What hasn’t changed, of course, are the infamous “pillow shots” of power lines, train tracks, roads, and other urban scenery. Nearly all the original show’s iconic shots are preserved, and watching this movie really reminded me of just how many iconic shots there were–of how incredibly stark and compelling the original was visually. Anno is still one of a kind.
In terms of voice acting–these are the same seiyuu, all around. It’s notable that Kotono Mitsuishi, the voice of Misato, sounds distinctly older now in playing that role than she did in the original series and movies. Megumi Hayashibara, however, slips back into Rei very comfortable, as does Megumi Ogata as Shinji (though, again, with a somewhat deeper tone than before). What differences there are, however, are relatively subtle and minor; they are simply apparent to someone who has watched the original multiple times and has learned the timbre of the original’s voices.
I remember thinking as I watched this that this would make fine introduction to Eva for a newcomer who hasn’t been exposed to a franchise, a much better one than the TV show in a way. The graphics are significantly upgraded.
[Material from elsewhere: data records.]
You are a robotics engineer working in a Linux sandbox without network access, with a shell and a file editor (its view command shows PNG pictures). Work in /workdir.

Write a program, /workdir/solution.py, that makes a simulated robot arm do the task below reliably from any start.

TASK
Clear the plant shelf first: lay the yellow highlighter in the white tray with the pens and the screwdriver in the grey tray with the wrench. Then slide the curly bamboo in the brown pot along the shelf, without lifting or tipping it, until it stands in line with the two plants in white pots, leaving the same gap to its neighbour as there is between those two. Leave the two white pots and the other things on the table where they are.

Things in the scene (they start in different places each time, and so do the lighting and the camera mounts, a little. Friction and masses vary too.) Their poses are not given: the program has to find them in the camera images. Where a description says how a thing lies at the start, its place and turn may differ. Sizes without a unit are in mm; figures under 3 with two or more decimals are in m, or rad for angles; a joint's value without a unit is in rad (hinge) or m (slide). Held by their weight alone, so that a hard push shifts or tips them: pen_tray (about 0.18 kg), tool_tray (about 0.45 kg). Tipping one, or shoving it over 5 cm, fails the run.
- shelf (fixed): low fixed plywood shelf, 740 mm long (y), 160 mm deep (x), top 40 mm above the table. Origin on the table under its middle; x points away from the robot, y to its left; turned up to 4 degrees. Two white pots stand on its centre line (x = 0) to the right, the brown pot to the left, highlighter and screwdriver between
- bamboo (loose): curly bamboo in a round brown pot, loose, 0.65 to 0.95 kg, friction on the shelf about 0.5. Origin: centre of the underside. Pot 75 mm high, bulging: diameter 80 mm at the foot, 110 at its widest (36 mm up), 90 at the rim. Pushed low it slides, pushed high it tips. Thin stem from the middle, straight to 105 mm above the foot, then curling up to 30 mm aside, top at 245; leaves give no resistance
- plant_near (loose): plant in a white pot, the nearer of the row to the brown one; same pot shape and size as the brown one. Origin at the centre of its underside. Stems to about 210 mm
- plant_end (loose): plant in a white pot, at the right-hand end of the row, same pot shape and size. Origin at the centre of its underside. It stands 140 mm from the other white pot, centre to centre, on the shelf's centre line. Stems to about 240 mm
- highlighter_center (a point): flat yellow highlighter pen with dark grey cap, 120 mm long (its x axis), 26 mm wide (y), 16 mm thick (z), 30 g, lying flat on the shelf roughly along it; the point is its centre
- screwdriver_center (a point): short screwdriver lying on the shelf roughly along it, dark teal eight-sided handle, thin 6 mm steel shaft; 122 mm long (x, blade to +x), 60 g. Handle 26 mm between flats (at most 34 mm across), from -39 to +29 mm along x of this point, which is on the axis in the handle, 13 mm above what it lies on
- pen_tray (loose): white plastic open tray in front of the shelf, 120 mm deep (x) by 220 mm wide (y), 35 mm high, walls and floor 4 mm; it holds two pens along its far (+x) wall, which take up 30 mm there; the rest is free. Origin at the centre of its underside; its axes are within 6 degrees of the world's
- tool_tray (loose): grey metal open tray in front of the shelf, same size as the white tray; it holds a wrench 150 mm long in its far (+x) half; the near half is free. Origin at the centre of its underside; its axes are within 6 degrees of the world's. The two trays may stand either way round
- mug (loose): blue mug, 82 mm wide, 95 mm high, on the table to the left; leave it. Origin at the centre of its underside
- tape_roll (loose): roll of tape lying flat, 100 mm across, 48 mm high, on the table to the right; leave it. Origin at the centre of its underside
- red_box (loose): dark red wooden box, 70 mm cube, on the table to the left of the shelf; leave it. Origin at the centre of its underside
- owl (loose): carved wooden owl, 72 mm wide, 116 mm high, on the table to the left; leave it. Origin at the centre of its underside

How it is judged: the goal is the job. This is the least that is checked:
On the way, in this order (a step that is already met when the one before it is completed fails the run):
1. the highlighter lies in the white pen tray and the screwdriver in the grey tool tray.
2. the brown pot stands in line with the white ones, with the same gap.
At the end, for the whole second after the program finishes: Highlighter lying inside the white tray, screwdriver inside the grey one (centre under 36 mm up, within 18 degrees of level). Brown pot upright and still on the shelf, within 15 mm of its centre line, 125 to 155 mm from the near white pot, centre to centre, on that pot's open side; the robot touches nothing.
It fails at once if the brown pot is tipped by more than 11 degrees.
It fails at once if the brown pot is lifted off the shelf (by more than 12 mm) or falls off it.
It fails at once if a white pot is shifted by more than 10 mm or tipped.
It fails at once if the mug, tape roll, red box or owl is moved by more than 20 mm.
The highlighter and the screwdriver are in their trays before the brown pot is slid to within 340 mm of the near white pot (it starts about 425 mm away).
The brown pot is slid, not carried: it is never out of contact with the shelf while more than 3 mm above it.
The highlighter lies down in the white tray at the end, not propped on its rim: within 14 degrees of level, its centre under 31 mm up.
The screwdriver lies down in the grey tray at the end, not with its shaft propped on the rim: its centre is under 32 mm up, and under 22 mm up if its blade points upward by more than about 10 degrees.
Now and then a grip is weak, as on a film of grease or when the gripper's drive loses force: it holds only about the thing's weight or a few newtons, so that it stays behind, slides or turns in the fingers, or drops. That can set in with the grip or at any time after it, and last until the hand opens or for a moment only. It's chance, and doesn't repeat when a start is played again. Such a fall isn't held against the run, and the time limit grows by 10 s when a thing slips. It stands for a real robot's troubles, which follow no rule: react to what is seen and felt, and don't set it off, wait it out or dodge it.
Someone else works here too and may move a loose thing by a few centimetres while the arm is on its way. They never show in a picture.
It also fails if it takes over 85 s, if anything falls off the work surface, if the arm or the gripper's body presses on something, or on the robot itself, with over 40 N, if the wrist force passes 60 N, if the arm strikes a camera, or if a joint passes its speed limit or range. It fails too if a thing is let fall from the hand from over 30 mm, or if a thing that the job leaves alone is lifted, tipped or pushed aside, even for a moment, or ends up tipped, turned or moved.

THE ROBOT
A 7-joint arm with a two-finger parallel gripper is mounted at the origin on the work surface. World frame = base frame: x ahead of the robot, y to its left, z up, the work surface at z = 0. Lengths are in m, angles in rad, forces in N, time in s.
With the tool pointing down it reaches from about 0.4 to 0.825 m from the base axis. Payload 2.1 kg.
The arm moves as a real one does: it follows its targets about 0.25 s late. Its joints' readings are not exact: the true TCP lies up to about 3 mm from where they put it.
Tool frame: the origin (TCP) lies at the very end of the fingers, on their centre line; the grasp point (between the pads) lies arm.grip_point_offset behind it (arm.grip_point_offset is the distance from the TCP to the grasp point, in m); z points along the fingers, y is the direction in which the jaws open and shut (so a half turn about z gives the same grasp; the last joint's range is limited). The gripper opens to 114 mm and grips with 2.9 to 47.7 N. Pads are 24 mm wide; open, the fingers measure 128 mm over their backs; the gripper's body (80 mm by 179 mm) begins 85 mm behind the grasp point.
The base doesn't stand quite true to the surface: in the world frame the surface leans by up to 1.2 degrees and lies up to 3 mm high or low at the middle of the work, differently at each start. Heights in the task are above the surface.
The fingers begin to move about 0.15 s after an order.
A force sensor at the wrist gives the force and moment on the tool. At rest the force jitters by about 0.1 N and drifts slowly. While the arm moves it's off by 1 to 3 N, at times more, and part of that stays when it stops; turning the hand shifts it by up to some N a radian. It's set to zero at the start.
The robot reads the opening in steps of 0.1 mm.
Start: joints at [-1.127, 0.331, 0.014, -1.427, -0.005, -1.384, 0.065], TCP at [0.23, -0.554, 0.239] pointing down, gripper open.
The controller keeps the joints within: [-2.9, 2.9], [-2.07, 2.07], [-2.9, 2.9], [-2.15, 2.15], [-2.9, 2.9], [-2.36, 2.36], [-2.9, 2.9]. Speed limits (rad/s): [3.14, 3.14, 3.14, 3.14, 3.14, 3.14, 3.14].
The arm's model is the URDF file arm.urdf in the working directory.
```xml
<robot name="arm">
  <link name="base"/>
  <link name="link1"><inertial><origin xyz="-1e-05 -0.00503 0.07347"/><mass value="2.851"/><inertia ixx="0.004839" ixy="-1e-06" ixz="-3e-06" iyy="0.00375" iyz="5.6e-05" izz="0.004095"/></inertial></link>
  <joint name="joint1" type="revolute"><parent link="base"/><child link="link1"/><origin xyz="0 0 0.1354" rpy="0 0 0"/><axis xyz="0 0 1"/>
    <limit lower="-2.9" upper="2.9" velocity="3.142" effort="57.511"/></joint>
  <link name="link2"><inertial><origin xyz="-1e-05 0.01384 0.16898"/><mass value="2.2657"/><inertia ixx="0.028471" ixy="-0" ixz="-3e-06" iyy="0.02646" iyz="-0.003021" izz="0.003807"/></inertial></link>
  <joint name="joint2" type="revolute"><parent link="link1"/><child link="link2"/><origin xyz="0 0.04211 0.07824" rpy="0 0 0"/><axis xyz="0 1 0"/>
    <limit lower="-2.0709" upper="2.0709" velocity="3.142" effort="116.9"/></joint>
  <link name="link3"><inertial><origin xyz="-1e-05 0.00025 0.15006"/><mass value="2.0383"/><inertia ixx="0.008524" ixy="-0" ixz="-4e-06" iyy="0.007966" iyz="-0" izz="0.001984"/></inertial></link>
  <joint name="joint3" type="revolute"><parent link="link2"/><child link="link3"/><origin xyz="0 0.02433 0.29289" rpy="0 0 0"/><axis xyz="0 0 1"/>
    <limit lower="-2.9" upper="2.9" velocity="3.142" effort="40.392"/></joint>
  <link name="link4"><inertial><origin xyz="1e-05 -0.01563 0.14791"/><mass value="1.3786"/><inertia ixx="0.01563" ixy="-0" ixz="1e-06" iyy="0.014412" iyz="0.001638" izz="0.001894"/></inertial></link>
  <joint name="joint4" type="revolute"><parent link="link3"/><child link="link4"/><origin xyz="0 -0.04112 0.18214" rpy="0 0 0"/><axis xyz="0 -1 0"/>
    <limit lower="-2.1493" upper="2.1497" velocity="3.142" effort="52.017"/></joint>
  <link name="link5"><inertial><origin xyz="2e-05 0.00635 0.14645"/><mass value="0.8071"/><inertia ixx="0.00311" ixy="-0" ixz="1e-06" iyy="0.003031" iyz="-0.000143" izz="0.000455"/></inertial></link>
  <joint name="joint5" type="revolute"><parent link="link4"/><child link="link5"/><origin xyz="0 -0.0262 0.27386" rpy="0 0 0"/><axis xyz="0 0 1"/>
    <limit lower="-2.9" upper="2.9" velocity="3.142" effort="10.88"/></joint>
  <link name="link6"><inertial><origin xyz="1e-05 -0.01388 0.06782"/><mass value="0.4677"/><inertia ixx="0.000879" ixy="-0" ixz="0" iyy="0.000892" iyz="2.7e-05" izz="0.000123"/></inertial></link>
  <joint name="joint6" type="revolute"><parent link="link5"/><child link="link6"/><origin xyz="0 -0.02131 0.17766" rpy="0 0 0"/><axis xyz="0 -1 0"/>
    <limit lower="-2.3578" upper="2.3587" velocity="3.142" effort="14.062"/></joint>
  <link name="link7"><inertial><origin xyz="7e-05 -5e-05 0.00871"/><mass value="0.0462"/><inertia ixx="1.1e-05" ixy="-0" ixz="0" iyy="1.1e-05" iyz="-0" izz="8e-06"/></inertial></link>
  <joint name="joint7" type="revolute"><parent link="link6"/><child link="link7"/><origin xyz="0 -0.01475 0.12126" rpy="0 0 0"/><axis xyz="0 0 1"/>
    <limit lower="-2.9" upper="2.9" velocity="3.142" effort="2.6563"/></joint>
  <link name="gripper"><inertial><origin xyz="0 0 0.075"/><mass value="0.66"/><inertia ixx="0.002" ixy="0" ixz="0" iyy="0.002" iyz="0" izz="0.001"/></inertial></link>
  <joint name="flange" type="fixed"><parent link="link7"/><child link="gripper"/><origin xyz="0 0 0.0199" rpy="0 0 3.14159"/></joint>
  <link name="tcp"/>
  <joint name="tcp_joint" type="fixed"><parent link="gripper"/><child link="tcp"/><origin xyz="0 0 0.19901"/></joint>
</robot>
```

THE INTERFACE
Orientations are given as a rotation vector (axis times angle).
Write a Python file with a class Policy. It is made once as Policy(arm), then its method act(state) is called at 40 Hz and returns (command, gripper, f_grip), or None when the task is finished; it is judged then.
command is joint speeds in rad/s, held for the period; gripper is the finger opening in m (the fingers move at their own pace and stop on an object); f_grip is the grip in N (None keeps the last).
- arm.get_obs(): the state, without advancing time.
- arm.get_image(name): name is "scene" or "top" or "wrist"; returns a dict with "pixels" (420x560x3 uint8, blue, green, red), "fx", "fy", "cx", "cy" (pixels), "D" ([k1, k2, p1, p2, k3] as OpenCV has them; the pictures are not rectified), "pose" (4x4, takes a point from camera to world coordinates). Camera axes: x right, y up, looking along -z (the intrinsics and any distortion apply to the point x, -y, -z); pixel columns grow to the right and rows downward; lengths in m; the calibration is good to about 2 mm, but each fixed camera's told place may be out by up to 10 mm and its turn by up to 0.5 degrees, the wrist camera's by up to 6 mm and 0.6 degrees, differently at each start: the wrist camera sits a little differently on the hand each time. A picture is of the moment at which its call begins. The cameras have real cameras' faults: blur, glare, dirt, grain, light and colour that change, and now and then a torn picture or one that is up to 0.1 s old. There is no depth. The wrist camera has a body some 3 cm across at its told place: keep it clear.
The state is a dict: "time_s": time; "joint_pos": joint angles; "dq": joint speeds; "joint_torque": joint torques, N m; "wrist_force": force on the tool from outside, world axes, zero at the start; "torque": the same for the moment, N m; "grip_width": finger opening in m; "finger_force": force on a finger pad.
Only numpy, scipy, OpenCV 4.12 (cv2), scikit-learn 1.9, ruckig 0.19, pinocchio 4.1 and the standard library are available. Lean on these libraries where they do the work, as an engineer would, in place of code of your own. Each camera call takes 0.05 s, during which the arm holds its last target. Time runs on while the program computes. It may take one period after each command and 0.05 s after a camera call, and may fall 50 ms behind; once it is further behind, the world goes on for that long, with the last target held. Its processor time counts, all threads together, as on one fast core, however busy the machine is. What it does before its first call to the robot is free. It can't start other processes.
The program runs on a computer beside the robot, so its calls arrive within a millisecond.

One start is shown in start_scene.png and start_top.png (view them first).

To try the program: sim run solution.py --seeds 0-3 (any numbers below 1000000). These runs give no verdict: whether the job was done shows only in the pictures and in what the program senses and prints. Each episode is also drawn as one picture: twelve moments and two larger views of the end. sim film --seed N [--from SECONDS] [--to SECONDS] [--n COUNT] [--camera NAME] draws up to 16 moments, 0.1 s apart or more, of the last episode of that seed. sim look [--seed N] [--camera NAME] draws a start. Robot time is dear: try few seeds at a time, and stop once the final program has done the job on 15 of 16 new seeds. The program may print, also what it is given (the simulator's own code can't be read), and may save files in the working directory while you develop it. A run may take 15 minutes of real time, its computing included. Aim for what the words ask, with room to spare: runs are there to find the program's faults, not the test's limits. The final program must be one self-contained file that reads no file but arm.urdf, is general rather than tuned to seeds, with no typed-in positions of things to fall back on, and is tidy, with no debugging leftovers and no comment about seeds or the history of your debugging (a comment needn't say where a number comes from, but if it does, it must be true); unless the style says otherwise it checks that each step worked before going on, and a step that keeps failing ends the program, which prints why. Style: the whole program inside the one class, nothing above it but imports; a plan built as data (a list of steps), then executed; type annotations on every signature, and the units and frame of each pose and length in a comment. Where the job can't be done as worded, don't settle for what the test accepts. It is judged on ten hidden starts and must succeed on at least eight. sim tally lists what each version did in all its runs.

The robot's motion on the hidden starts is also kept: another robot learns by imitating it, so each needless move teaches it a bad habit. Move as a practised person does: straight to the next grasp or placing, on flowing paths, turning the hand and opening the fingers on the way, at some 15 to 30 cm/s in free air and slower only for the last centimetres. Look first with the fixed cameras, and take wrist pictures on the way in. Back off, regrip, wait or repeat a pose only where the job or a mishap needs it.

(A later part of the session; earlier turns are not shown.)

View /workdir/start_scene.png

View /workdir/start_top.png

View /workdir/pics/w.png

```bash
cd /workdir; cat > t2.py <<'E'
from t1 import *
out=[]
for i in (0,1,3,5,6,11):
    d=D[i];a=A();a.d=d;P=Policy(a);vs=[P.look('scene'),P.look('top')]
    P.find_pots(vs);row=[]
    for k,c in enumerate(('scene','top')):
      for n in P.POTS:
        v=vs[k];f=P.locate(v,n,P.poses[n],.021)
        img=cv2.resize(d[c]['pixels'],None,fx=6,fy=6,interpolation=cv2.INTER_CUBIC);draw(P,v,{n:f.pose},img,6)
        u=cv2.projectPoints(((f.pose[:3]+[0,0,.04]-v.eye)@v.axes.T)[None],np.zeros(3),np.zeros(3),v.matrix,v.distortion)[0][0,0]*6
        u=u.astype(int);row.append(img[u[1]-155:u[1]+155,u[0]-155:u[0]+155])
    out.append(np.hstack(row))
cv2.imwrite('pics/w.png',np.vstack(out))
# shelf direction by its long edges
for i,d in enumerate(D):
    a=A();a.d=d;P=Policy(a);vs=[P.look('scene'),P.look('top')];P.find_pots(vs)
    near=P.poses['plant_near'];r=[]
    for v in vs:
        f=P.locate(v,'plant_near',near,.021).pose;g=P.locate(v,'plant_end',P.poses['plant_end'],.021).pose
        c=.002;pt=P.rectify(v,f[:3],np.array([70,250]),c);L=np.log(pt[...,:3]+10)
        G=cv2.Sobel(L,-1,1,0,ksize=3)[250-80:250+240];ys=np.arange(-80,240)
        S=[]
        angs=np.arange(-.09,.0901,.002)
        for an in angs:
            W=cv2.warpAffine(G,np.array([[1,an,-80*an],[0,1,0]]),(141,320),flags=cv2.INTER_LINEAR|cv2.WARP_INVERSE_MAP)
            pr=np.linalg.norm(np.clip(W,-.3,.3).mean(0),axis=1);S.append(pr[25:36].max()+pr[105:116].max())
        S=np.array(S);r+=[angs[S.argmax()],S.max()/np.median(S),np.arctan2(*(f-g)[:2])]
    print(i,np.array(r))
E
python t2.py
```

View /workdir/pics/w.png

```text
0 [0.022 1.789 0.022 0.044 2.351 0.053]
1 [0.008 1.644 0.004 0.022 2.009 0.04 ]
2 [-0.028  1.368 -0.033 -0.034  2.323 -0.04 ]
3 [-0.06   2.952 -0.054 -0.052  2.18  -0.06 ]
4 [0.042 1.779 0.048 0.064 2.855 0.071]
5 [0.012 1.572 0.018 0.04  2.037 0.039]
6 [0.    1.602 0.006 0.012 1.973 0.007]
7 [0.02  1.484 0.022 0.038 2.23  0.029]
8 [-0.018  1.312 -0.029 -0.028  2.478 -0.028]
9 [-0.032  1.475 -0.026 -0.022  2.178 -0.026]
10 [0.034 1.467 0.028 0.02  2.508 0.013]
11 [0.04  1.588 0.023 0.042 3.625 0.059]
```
The emotional core is fully intact, and the dark weirdness of the show clearer and evident from the start. Of course, it will take a while until the rewritten saga is completed and from the “next episode preview” we are treated to, it appears that some very significant changes are coming: Eva 05? Eva 04? New pilots? Well, at least it promises fan service, like it did in the old days, a promise they are likely to keep–there are nipples in this version, for one, not to mention much more copious amounts of blood.
Watching this movie is like watching an upgraded version of your memories. You know exactly what scenes and happenings are supposed to occur, and they appear all the more vividly and completely than you remember. The characters are substantially the same, and yet have somewhat different nuances, like you’re discovering new facets of people you knew before. The same emotional chords are plucked once more, like in the rescue of Rei by Shinji at the end, and yet, even though you know exactly how it was to play out, this version is varied enough to feel like it’s earning it again for the first time. What are you supposed to feel in situations like this? Shock? Laughter? Tears?
“Why don’t you try smiling?” he asks. And I did. Make me smile again, Mr. Anno.
Final grades and ratings to be assigned upon the conclusion of the Rebuild saga, when it will be clearer just how different and/or worthwhile it has been.